Татьяна кивнула, не оборачиваясь. Ясно было Павловичу, что согласие это относится к колодезной цепи, а вовсе  не к чаепитию, ну, так что делать, как говориться, была бы честь предложена.

Чеглаков вскипятил чайник, залил его в большой китайский термос с шиповником, закрыл настаиваться: хочется по-человечески  попрощаться с соседями напоследок под чаёк, перед расставанием на долгие месяцы. Может и посмеяться, поднять настроение перед дальним походом.

Сходил на дальний край сада, где на штакетнике, за кустами смородины незаметным образом была подвешена лестница. Снял, принес ее к дому, установил к месту лаза на чердак. Попробовал нижнюю перекладину, поставив  на нее грязный сапог, отчего вся поседевшая уже от времени самоделка содрогнулась,  и решил покуда не испытывать судьбу: вдруг придет в голову более подходящий вариант – или, к примеру,   рассовать железяки под перевернутые на веранде бочки, а лучше даже втащить бочки в домик, перевернуть вверх дном, и под ними разместить аккуратно.

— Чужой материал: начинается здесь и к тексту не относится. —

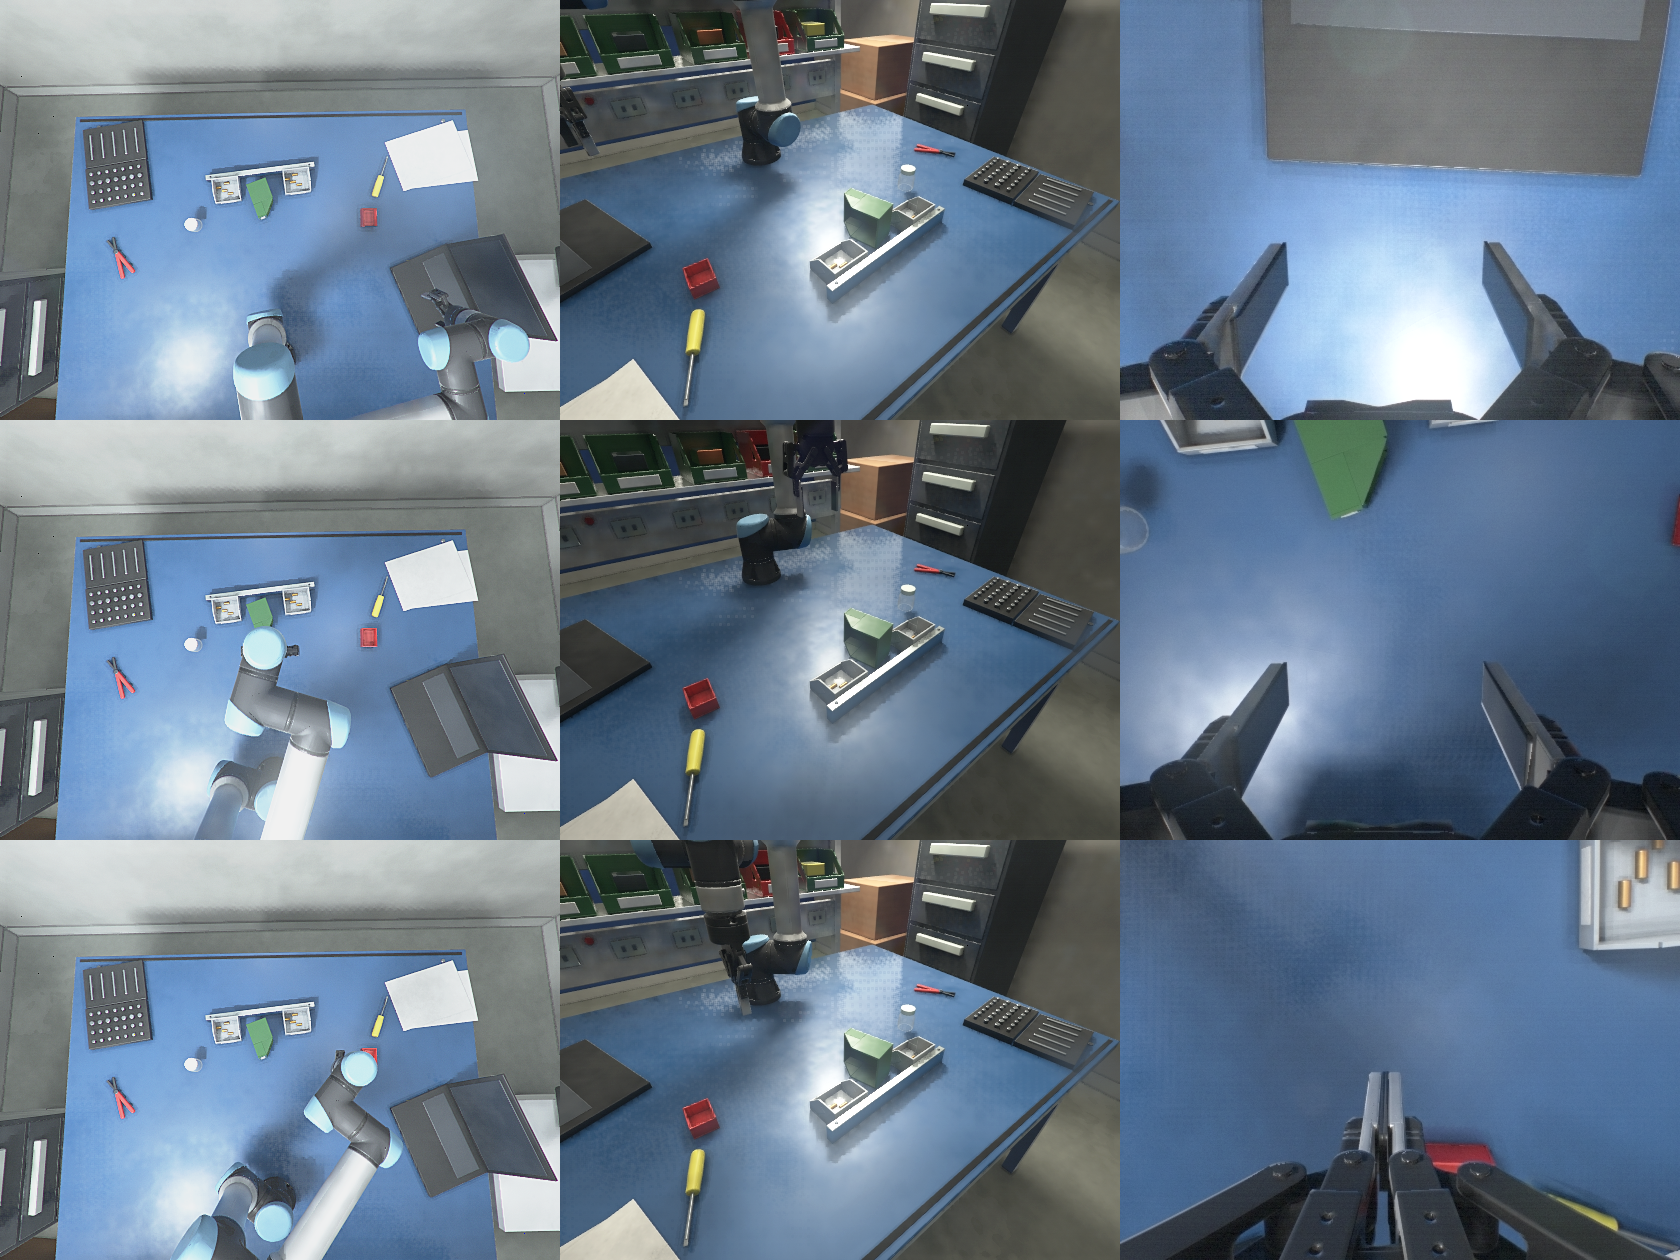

Сказано – сделано, бочки затащил на кухню, но инструмент под них прятать не решился. Стало ясно, что неприятель  обязательно  походя пнёт, можно даже не сомневаться, тут все и откроется. Нет, такой вариант не подходит, надо еще подумать, посмотреть на людей добрых, кто как обходится. Чеглаков вскипятил воду, залил в термос с  шиповником.

В их краю сегодня только у Профессора, участок которого находится через дорогу напротив,  во дворе  машина.  Ну какая машина – старенький «москвич», весь салон которого уже забит доверху вещичками на вывоз. Сам Профессор – старичок с седой бородкой клинышком, одет вполне по погоде: в штормовке с капюшоном, линялых джинсах, да резиновых сапогах,  открыв капот  копался под ним.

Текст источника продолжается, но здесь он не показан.